Sanyo's licence from VLSI of California - the ARM's OEM manufacturer - had "no strings attached", so it could do what it liked with the chips it built, at a time when it seemed quite a few peripheral manufacturers were picking up the ARM chip for its very high speed and low cost.
There was also some movement in software, which was just as well as there was currently very little available.
Autodesk, authors of the high-end graphical AutoCAD system, was apparently so impressed with Acorn's C compiler that it had started converting all its applications for Acorn's machine[13].
The Archie reviewed well, with Kenn Garroch of Popular Computing Weekly suggesting that "[the Archimedes] is the most amazing micro I have ever used as far as speed goes" and that it was "faster than either the Mac or the ST and provides more windows and in colour".

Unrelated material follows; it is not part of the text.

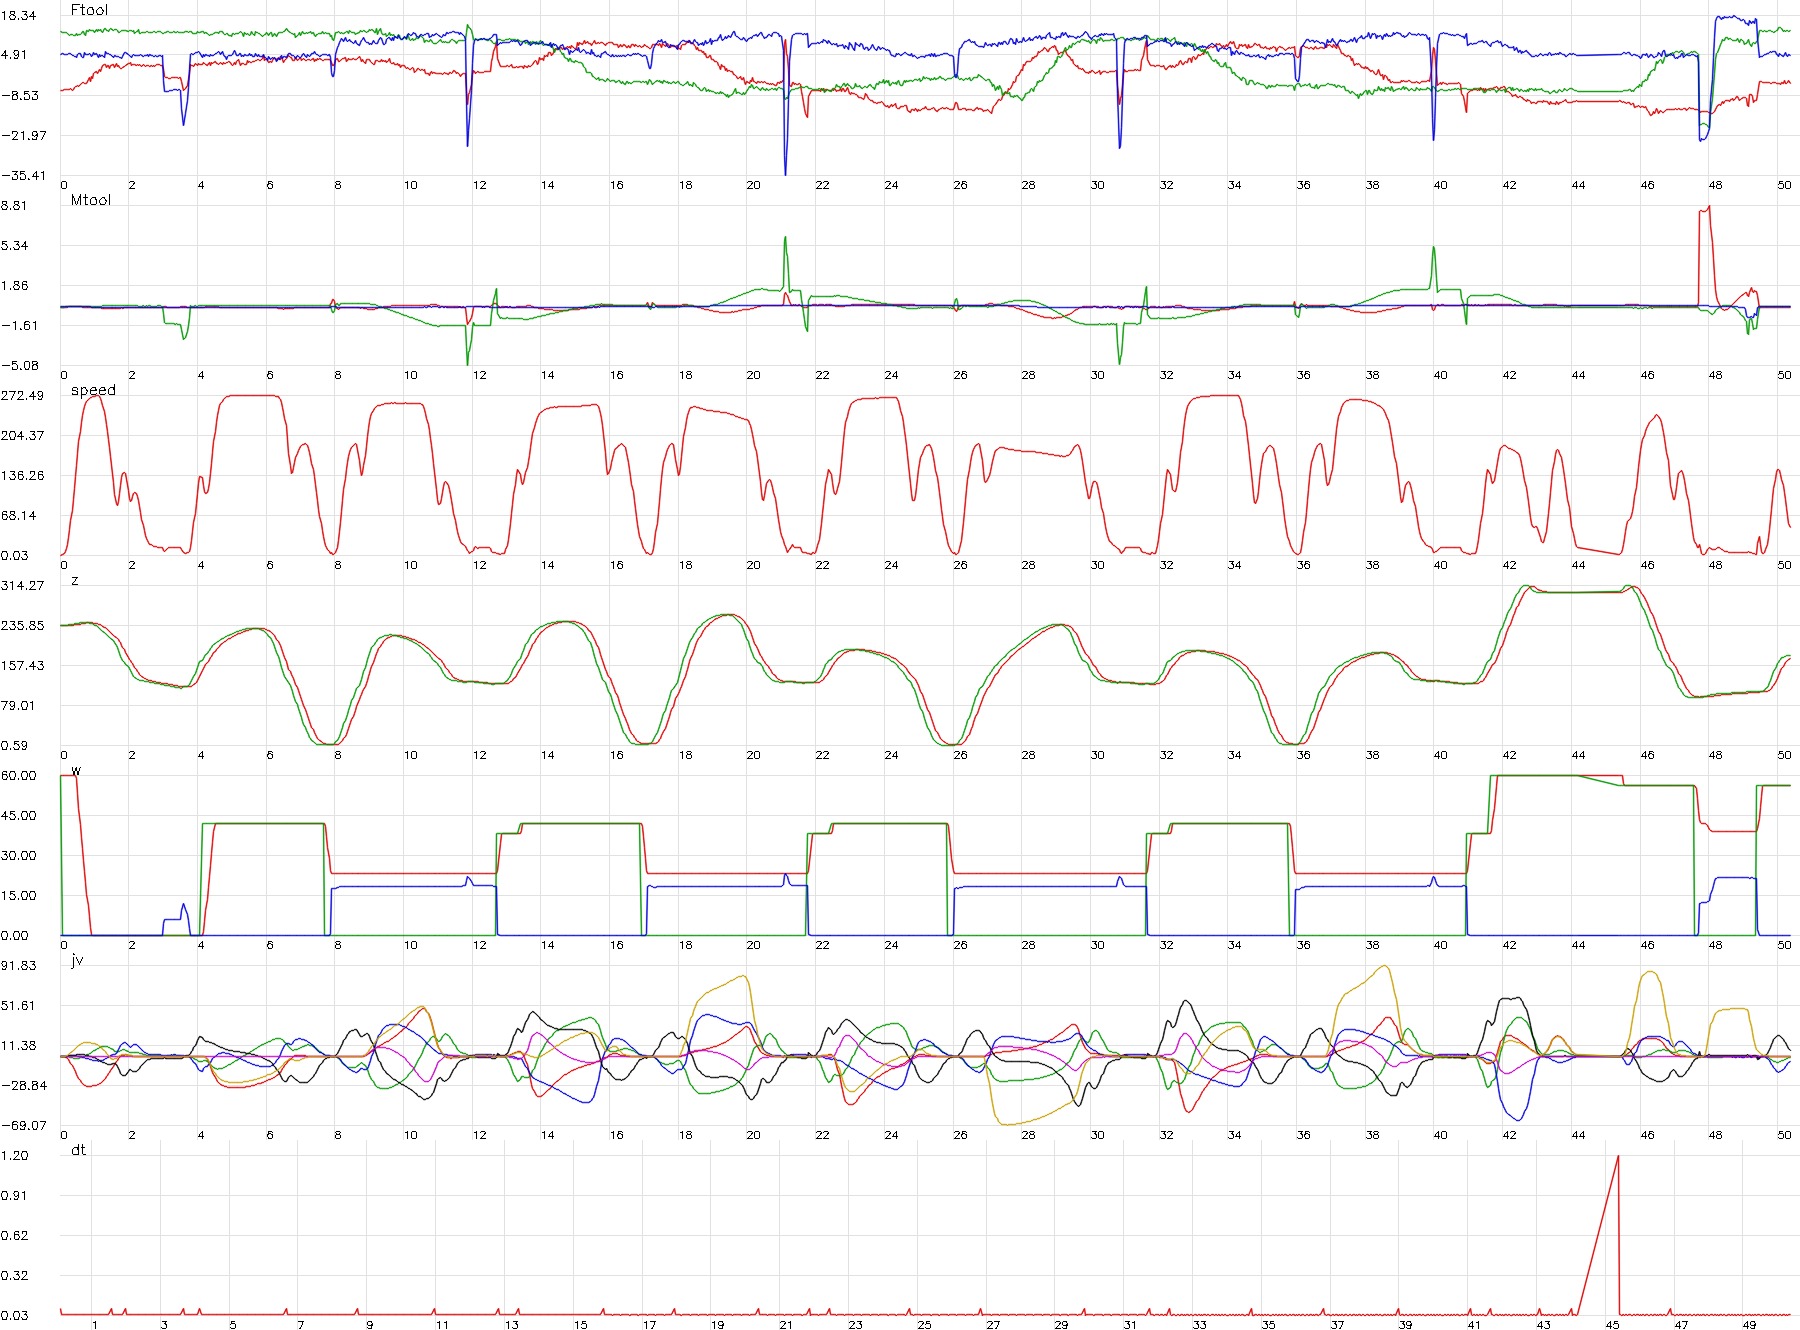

Garroch's mostly-positive review concluded that
"As soon as I can afford it, I will buy one. Having had a BBC Model A micro as my first machine and then upgraded to STs and Macintoshes, the Archimedes is a dream come true"[14].
Even when Commodore dropped the price of its Amiga A500 to around £400, roughly the same as the Atari ST, Guy Kewney of Personal Computer World reckoned that potential buyers should check the Archimedes out first, suggesting:
"you may find many reasons not to buy an Archie, but you really don't want to see one for the first time after spending your cash on something else"[15].
Acorn's co-founder Hermann Hauser said of RISC machines, in something of a mangled metaphor of the kind he was portrayed as doing in the 2009 BBC film Micro Men[16], that they had an impact that was "similar to what happened in the aircraft industry" when jet engines arrived.
He also suggested that RISC chips "suck the power from the memory and blow it out at a speed that is unrivalled", before offering a put-down of IBM's newly-released PS/2 system as "a beautiful example of the previous design of computer".
The business model that would come to define ARM - that of selling the design and letting OEMs build the silicon - was set very early, as it was seen as a way of getting a quicker return on the significant investment that parent company Olivetti had made in Acorn's RISC R&D.
Acorn's Brian Long suggesting that he would like to see "up to 30%" share of the RISC market taken up by OEMs, and that the company was "already talking to OEM customers in both existing and new market areas and the depth of interest is very encouranging".
Whilst commentators like Robin Bradbeer foresaw a split in the market between the dominant, standard operating systems and "manufacturers who go their own way", Acorn's engineers were certainly doing their bit to make RISC desirable, with Long claiming that Acorn researchers were now running experimental RISC processors at 18 million instuctions per second.
That was over four time faster than Acorn's own Archimedes which itself was already 90 times faster than a BBC Master and even faster - and cheaper - than the state-of-the-art 68000 CISC processor. Bradbeer concluded
"As far as Acorn has got it at the moment, for the education market and very specialist users, CAD, etc, [RISC] is the way to go.